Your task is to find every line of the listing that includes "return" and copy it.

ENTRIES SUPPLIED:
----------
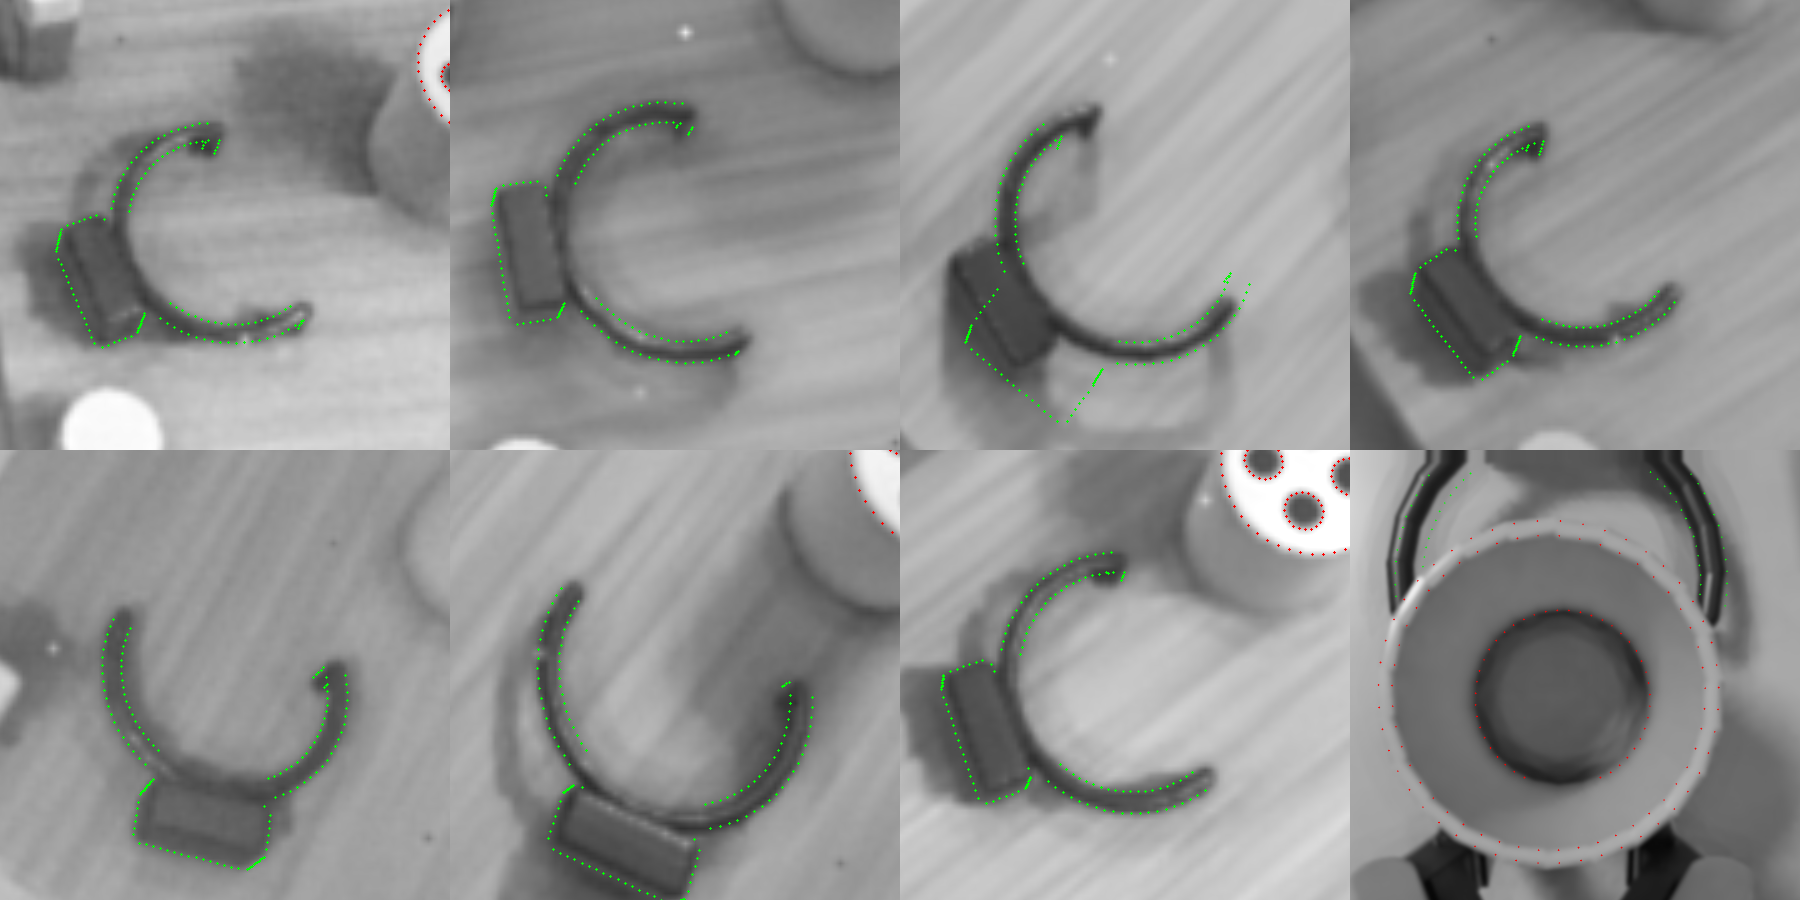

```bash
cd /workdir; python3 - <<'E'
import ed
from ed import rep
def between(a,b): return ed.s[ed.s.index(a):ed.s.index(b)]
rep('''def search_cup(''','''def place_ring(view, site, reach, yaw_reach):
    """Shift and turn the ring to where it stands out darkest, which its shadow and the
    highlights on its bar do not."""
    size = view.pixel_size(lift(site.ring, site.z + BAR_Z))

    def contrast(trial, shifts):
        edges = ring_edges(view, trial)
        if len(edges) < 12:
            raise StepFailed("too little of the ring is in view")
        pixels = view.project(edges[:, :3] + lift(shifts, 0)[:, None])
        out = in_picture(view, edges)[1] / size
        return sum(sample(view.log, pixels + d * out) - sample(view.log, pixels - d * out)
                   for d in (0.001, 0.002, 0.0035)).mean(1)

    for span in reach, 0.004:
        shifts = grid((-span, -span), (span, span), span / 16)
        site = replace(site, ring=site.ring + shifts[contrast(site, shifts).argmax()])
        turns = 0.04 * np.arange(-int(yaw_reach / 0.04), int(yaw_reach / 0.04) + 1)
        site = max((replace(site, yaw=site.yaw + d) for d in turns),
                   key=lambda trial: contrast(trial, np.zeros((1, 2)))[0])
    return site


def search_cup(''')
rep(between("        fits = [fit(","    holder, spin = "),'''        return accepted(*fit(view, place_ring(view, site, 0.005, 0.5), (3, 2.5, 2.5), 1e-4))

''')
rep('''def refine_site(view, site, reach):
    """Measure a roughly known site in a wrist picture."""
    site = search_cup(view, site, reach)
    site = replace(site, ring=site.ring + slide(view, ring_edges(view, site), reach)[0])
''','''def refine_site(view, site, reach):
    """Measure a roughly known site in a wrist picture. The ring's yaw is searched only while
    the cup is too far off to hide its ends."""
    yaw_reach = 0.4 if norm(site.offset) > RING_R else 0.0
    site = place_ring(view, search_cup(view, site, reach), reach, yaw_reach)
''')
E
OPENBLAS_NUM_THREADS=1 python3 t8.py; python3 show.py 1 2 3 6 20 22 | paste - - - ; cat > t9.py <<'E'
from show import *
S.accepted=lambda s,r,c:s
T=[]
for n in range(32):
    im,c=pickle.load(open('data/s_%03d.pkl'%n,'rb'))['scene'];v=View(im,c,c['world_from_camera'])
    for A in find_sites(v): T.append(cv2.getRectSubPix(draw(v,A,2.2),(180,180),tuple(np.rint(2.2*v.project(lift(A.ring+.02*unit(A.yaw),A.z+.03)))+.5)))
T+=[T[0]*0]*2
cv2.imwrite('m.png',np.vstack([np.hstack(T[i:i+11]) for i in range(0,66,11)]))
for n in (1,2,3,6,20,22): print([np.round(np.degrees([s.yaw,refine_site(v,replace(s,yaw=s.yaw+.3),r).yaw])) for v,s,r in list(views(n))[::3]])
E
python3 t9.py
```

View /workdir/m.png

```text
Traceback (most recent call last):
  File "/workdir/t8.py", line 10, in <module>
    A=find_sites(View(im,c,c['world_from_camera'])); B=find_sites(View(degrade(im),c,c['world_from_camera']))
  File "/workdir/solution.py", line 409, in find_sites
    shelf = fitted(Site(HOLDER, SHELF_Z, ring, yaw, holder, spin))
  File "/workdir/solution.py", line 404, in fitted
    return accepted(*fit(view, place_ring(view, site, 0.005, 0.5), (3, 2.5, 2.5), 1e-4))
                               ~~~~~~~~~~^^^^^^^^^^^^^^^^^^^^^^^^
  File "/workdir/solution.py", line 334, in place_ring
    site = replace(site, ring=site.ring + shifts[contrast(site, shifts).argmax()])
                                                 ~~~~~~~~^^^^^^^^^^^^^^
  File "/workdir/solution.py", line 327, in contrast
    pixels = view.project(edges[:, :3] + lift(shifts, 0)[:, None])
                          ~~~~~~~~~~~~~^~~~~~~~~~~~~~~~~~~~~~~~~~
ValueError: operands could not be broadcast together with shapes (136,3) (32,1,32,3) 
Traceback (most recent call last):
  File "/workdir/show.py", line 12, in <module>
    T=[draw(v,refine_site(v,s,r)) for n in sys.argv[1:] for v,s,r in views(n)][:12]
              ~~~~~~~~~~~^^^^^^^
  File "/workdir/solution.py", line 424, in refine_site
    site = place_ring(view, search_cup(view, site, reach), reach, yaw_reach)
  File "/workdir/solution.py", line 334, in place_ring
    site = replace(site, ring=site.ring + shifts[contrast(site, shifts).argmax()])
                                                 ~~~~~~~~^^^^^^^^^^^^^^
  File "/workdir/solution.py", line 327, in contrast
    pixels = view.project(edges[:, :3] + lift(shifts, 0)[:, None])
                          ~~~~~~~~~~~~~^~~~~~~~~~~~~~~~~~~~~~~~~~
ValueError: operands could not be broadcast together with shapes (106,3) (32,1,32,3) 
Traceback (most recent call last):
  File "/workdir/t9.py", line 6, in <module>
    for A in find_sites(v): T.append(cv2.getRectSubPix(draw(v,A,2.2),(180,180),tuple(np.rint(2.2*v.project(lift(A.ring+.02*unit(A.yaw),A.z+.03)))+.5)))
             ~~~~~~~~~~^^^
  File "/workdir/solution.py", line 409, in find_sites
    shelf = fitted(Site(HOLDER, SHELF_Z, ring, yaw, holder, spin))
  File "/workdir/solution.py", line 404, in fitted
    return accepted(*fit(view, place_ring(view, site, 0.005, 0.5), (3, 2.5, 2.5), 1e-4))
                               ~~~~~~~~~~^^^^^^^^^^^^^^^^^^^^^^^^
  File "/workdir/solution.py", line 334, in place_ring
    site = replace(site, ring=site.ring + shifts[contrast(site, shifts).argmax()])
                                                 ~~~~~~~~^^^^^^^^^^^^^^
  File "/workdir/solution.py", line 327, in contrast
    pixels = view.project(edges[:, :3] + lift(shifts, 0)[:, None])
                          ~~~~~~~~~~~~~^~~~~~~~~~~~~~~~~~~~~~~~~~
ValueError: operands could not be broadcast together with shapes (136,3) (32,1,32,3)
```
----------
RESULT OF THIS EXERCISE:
def between(a,b): return ed.s[ed.s.index(a):ed.s.index(b)]
        return sum(sample(view.log, pixels + d * out) - sample(view.log, pixels - d * out)
    return site
rep(between("        fits = [fit(","    holder, spin = "),'''        return accepted(*fit(view, place_ring(view, site, 0.005, 0.5), (3, 2.5, 2.5), 1e-4))
    return accepted(*fit(view, place_ring(view, site, 0.005, 0.5), (3, 2.5, 2.5), 1e-4))
    return accepted(*fit(view, place_ring(view, site, 0.005, 0.5), (3, 2.5, 2.5), 1e-4))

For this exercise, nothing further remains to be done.